Tuesday, February 4, 2014

four and a half


Once in a while, I take a picture that just makes me so super happy.  This is one of them. I mean most pictures of my kids make me happy, but this, this is a special one. 

She's almost four and a half now, and very much a big girl, even though she's pretty tiny. 

A few weeks ago, I decided to try reading a chapter book with her. I loved to read out loud as a kid, and I guess I still do love it. We started Little House in the Big Woods. I figured, if she wasn't into it, we would just put it away for another time. Well, we finished it, and we finished Little House on the Prairie, and now started Farmer Boy. She loves it and it's one of those little things that makes me feel like I'm doing a good job as a momma. Mia is a little young for it, but she'll sit and listen for a little bit before moving on to something more interesting. 
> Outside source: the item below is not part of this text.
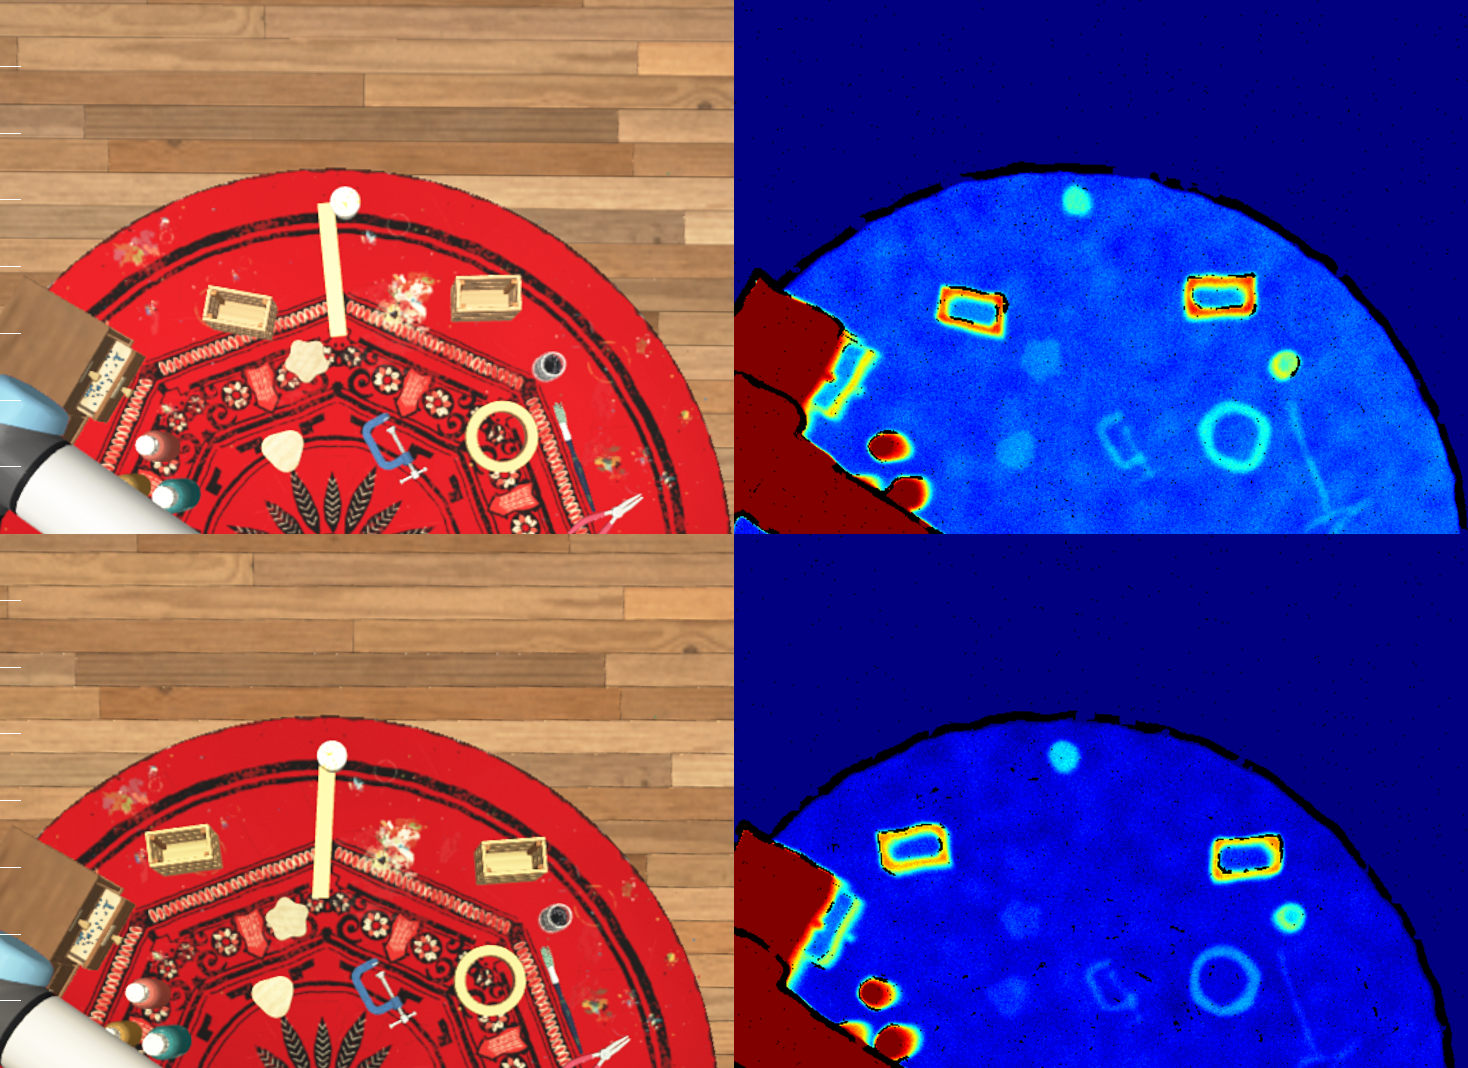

It will be a big year for her. Turning five. Starting school. My heart isn't ready for all that. Truly. It literally makes my chest ache to think of sending my baby out on her own. Maybe I'm over-protective. Maybe I'm hormonal. Maybe I'm a sentimental sap. But I'm also her momma and know her better than any other person in the world. She is tender and innocent and sweet. She is shy and timid. She is sensitive and emotional. She is a tiny me. I know how hard it can be when tears flow too easily. I know she's also smart, and friendly with other kids, and creative. And going to school will help her blossom in new ways. But I don't want her to be ruined so soon. Ruined by mean kids, by being shuffled through a system that isn't flexible to individual needs, by being forced to grow up when I know she's perfectly happy being little. 

This motherhood thing isn't for the faint of heart.

1 comment:

  1. Aw, I know it's hard, but believe me--she won't be ruined.

    No one could ruin a kid with a mama like you!